The reported draft called for a wide roll-out of closed circuit television cameras in public spaces in Germany and attacked the SPD and opposition parties, the Greens and the Left, for their arguments against CCTV which were based on issues such as privacy.

The reliance by investigators on "randomly filmed private videos [were not enough]," the document stated, referring to authorities using amateur footage in their investigation of the Berlin attack.

Sentenced extremists should also be monitored more extensively using electronic ankle monitors, it said.

Widen data collection

The CSU key aims were: more staff and better equipment for security authorities; additional powers for law enforcement; better data exchange between European Union member states and an expansion of data monitoring on e-mails and communications services such as WhatsApp and Skype.

The document claimed that some mosques "play a prominent role" in the radicalization of Islamists, and called for "more transparency with regard to preachers" and "disclosure of their financial sources".

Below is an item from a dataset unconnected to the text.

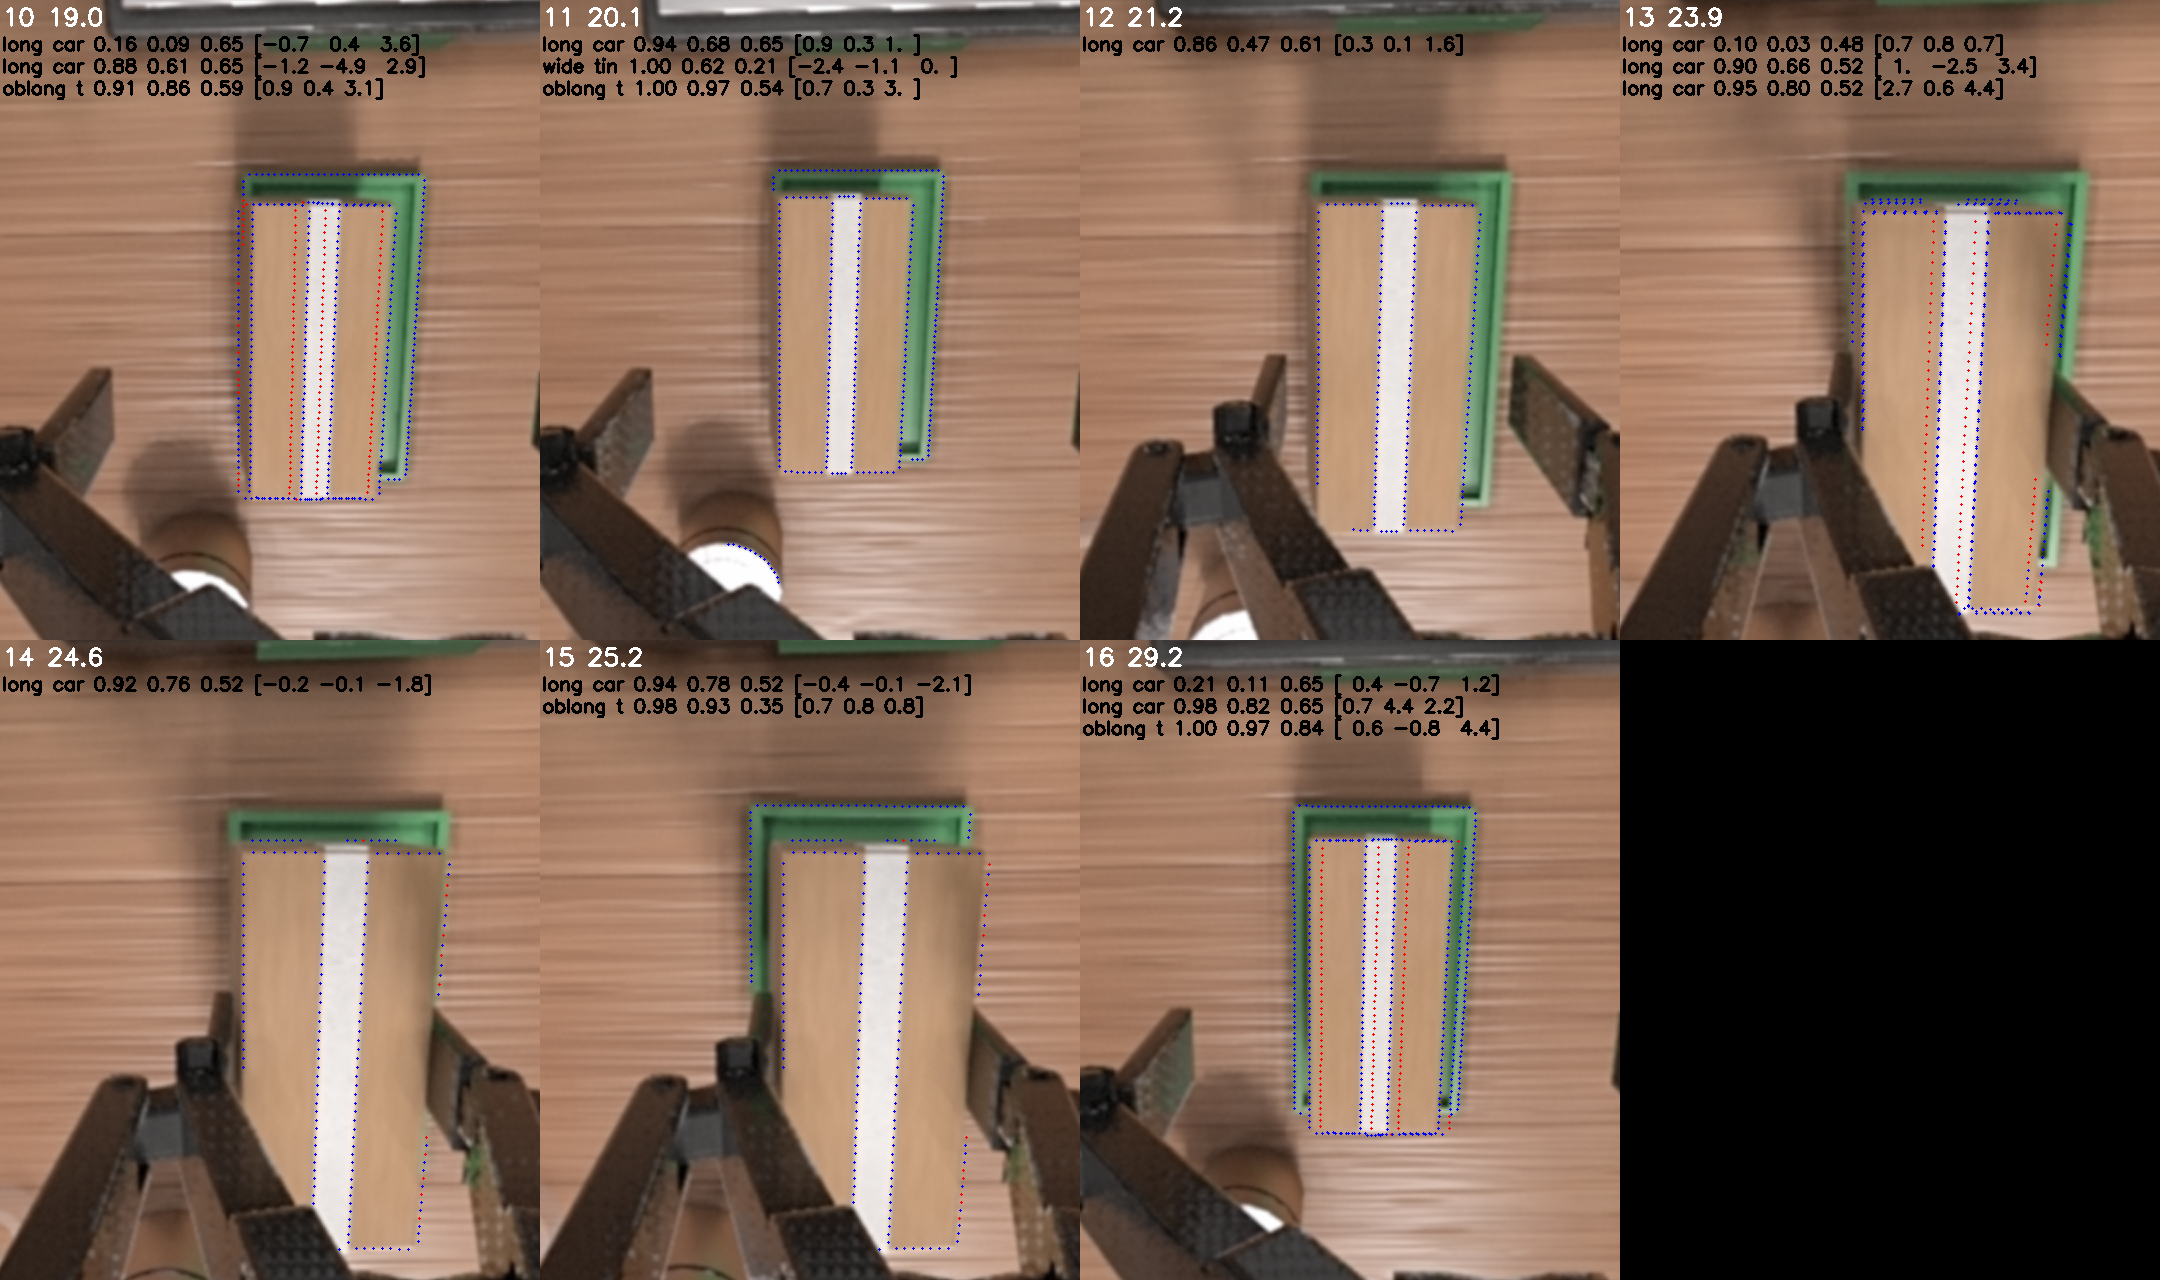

SPD politician Malu Dreyer, state premier of Rhineland-Palatinate and current President of the Upper House of Parliament, the Bundesrat, warned that the document was populist and could stir division. A sensitive approach was more appropriate for Germany, she told newspaper "Tagesspiegel".

Dreyer said the CSU should sort out its problems with Merkel's policy behind closed doors and "spare the public" from the drama.

In recent weeks the CSU has put increased pressure on its sister party to strengthen controls on refugees.

Earlier in December it released a manifesto adopting a notably more conservative stand ahead of next year's general election.